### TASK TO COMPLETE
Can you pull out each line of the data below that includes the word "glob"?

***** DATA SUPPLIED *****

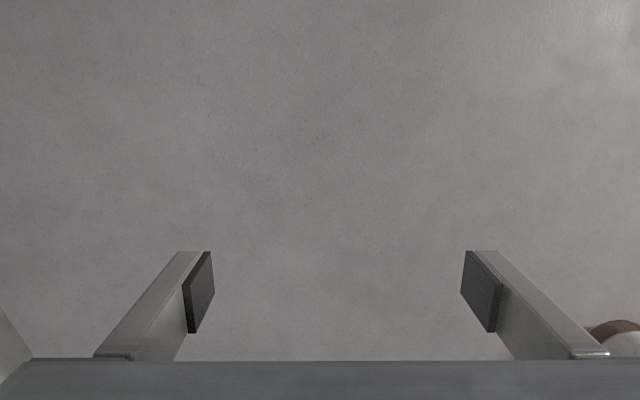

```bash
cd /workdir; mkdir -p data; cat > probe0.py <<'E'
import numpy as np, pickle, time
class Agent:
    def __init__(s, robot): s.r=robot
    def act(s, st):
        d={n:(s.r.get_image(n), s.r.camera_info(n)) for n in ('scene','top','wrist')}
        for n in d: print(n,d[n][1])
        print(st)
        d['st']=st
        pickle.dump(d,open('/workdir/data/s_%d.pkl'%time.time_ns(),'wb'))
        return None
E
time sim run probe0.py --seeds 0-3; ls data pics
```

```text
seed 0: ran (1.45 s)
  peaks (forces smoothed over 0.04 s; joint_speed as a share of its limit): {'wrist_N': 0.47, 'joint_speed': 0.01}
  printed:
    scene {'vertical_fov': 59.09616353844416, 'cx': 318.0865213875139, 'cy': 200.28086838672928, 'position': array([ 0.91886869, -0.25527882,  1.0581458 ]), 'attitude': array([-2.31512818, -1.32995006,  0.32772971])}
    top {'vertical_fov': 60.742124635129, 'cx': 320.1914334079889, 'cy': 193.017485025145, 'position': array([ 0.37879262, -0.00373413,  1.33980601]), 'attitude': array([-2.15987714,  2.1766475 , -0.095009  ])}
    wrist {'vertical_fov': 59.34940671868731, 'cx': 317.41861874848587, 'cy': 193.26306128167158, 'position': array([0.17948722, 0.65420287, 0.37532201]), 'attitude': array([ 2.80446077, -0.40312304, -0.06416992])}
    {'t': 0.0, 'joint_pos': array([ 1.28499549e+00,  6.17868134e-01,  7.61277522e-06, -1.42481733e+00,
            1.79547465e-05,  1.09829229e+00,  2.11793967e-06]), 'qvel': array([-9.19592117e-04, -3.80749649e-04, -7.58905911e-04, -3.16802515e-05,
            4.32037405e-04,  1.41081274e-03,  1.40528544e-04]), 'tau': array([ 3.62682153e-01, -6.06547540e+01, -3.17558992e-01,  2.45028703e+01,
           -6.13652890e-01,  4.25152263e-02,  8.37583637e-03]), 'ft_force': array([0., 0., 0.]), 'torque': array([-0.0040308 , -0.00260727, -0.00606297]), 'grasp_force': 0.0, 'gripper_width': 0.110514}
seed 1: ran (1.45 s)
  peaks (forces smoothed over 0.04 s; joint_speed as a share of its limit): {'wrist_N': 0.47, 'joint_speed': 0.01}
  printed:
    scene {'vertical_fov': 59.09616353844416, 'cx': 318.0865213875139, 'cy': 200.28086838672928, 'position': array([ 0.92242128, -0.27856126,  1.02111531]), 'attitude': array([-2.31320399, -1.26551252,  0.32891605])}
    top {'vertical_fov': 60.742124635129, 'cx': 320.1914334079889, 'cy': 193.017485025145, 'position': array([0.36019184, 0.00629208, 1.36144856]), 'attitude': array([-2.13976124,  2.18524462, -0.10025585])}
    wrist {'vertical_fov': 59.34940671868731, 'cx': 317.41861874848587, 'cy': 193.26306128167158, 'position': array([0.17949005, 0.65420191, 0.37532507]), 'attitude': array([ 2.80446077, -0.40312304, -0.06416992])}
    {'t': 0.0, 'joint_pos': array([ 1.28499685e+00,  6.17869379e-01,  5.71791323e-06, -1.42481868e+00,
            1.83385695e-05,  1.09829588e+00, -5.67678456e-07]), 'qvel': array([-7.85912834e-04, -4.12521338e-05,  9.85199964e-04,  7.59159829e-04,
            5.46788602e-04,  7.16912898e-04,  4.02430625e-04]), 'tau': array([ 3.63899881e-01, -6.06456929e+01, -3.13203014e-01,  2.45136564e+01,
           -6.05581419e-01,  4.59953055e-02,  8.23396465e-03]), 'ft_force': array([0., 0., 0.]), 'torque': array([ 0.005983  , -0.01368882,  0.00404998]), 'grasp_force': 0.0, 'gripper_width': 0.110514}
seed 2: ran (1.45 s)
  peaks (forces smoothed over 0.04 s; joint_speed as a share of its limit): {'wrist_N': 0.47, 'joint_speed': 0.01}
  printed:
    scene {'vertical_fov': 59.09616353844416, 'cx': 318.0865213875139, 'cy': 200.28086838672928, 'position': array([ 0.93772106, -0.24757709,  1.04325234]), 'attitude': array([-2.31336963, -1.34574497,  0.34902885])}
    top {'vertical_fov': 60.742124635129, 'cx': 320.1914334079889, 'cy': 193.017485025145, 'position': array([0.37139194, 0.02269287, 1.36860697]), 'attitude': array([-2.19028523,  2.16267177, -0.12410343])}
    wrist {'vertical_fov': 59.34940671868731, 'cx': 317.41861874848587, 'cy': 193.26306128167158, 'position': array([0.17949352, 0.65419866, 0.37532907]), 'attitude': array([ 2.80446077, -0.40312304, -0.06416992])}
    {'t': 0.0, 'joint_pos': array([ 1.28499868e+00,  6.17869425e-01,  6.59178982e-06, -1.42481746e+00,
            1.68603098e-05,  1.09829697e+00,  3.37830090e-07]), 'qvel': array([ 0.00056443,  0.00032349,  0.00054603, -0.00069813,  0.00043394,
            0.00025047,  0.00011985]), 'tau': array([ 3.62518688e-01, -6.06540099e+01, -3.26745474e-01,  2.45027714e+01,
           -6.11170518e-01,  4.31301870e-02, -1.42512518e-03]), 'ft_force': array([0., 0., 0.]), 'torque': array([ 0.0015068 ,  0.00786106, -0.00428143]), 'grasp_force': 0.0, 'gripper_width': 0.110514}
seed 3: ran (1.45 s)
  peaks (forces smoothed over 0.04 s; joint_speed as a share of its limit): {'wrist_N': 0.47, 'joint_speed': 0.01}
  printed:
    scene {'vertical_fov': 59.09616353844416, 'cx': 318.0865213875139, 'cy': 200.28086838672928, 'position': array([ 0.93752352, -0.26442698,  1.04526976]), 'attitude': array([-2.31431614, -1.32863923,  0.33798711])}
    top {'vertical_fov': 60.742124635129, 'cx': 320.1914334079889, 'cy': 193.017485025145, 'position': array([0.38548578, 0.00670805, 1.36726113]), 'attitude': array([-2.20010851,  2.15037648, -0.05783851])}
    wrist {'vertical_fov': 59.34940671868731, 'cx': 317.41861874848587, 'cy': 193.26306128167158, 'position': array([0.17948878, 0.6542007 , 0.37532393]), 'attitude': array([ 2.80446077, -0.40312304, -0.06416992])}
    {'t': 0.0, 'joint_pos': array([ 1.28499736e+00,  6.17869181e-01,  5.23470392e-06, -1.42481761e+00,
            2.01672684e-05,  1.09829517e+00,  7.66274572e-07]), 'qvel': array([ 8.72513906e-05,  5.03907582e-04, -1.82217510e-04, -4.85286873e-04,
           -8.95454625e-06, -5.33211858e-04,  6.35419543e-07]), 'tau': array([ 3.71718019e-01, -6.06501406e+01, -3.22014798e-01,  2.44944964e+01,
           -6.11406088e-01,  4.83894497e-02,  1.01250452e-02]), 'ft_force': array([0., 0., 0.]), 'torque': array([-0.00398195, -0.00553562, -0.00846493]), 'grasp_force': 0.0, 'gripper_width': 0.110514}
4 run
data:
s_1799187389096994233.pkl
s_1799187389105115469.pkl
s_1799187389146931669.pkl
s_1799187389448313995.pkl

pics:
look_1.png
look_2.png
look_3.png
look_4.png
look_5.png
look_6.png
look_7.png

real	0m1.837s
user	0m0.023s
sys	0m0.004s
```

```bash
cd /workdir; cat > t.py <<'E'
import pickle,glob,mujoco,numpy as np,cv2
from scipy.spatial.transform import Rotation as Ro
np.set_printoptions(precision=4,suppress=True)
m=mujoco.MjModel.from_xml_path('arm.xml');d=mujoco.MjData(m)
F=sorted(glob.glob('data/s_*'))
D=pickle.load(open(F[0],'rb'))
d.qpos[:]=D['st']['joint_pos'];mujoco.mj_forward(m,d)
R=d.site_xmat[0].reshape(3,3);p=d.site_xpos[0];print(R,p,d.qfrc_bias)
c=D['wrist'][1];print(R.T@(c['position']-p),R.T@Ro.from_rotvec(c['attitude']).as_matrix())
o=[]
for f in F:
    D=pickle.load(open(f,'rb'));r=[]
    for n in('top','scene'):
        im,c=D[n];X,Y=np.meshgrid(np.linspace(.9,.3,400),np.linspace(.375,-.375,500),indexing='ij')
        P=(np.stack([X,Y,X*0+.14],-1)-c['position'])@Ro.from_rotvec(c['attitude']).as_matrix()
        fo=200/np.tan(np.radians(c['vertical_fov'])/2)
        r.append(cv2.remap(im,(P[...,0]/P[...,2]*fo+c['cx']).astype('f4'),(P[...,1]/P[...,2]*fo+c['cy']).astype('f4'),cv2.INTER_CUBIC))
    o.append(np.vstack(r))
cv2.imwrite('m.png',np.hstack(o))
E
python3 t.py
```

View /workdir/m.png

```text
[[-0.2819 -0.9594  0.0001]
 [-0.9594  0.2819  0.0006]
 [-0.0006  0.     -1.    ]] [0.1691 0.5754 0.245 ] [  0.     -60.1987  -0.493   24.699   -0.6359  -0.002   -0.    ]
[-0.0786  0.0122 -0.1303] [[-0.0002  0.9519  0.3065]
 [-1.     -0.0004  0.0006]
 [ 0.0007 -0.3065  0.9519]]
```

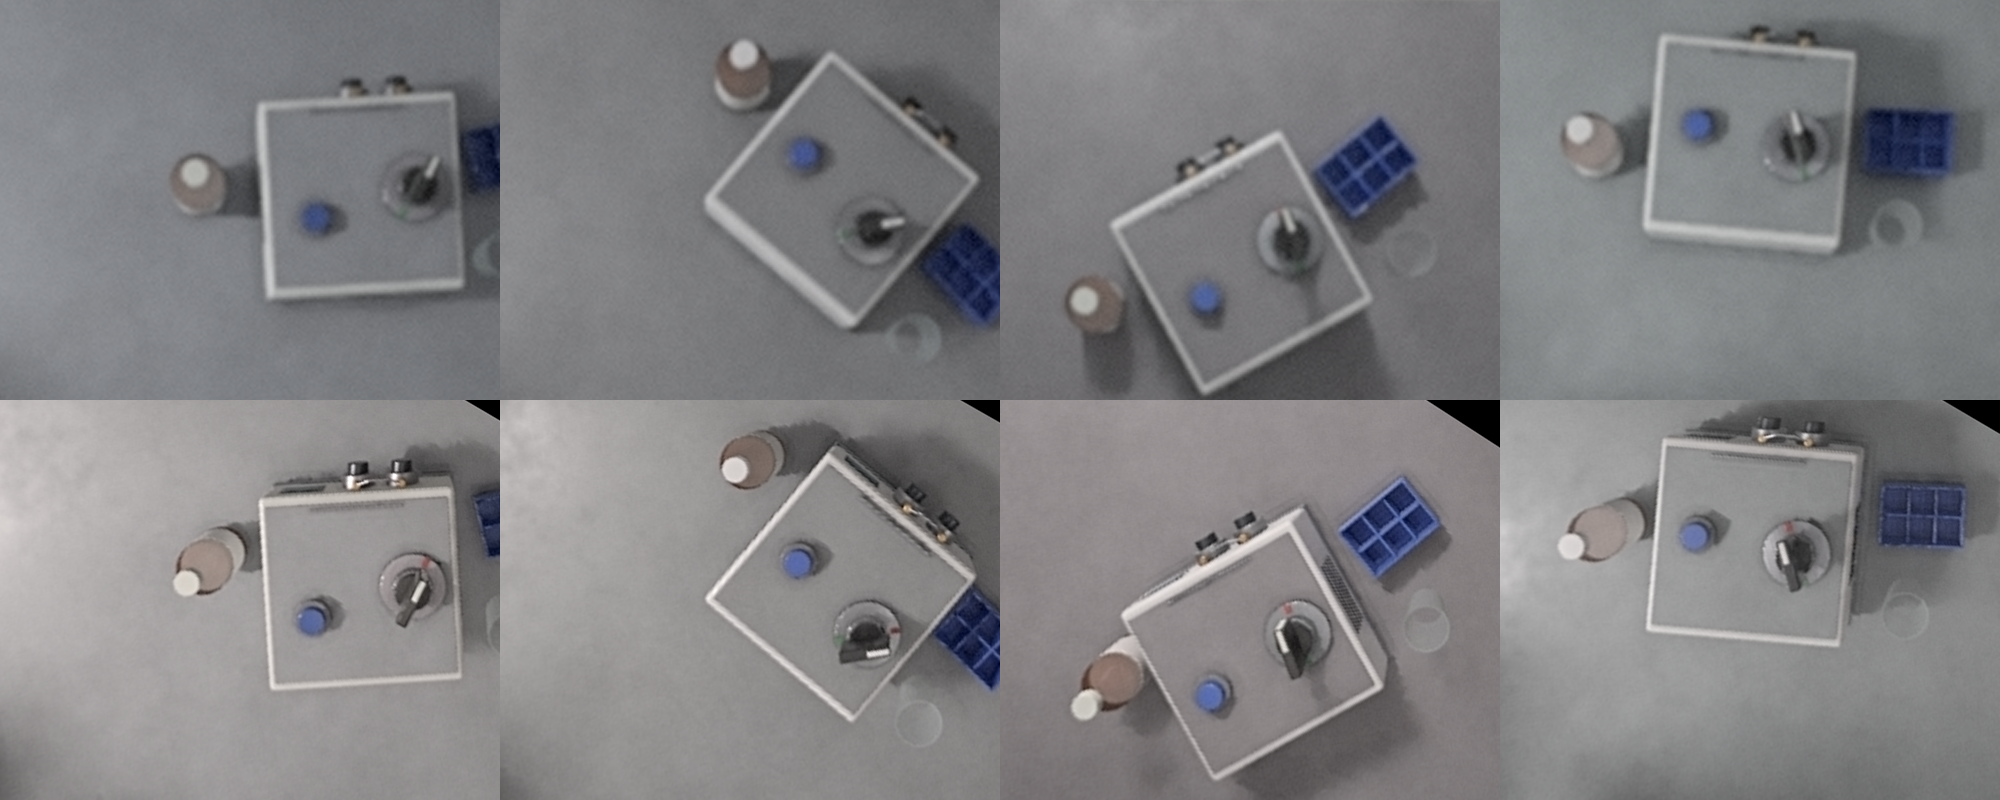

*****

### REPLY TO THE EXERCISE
import pickle,glob,mujoco,numpy as np,cv2
F=sorted(glob.glob('data/s_*'))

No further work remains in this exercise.